Over the past eight years (since the Oslo process started), the Arab-Israeli conflict has been transformed from a conventional dispute between sovereign states into a Palestinian struggle for liberation from occupation by Israel. The conflict has been reduced to its essential core -- Zionists and Palestinian-Arab nationalists contesting ownership of the land between the Jordan River and the Mediterranean coast.

Neighboring states, as well as the United States and everyone else, seems so irrelevant to the core battle.

Both sides act as if engaged in a classical colonial conflict. Israel uses massive military overkill to pacify a besieged Palestinian population whose lands it continues to confiscate and settle. The Palestinians respond by attacking Israeli military and civilian targets, and by refusing to negotiate a cease-fire unless the symbols and realities of Israeli colonial domination come to a speedy and total end.

The intense violence, the sheer brutality of the manner of killing signaled to us months ago that this was one of the modern world's last colonial occupations and anti-colonial liberation struggles. Like most such struggles, it is likely to be a protracted battle.

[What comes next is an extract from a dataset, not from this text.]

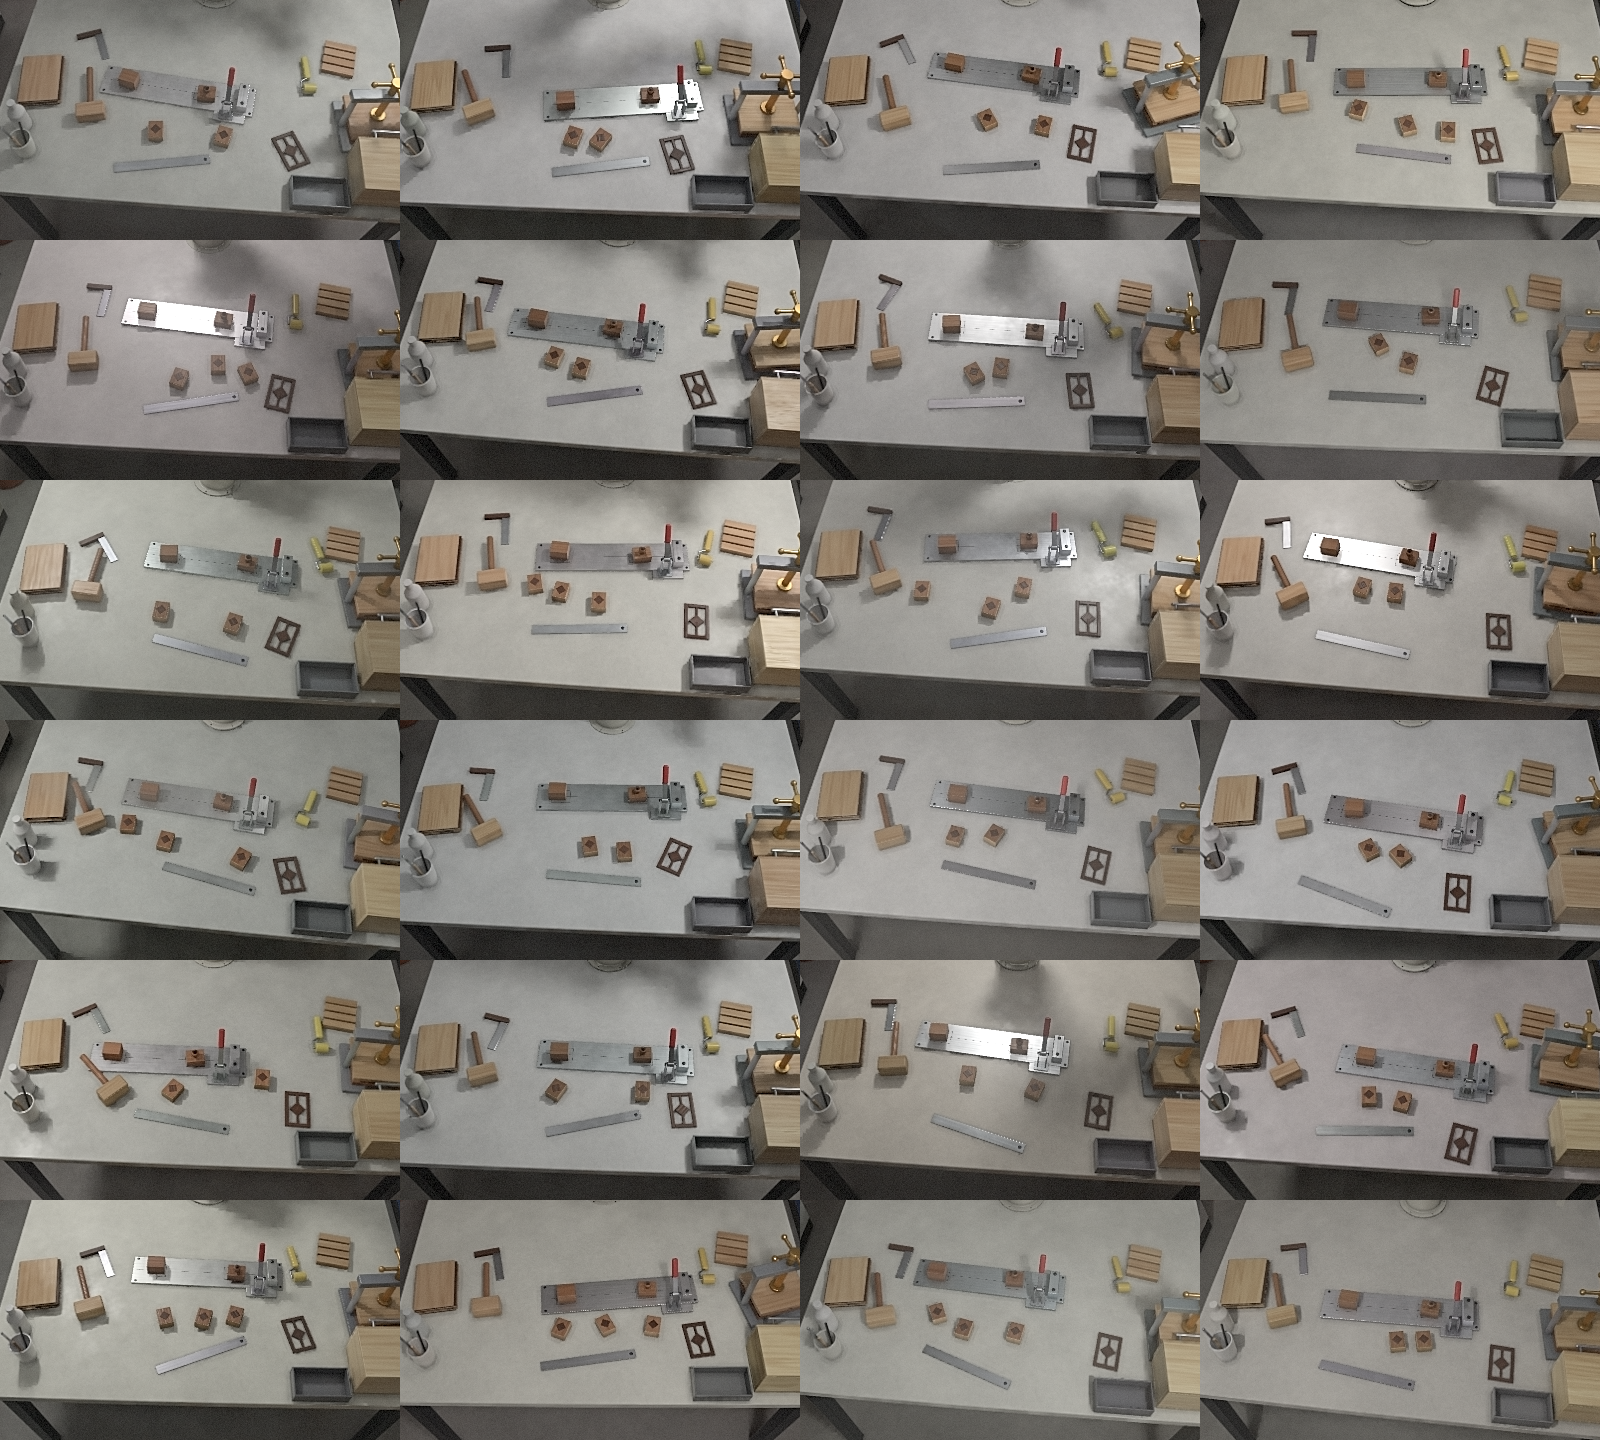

Also, like most anti-colonial struggles, this will have to end with a full withdrawal by the colonial occupying power. The sooner we all adjust to this, the sooner we are likely to find a way to resolve this conflict in a manner fair to both sides.

Is the conflict still resolvable peacefully? My impression is that it is. I am convinced that majorities of Palestinians and Israelis will accept living side-by-side in two separate sovereign states. But achieving a negotiated peace accord will be harder and will take much longer, in view of the reality we are now living through.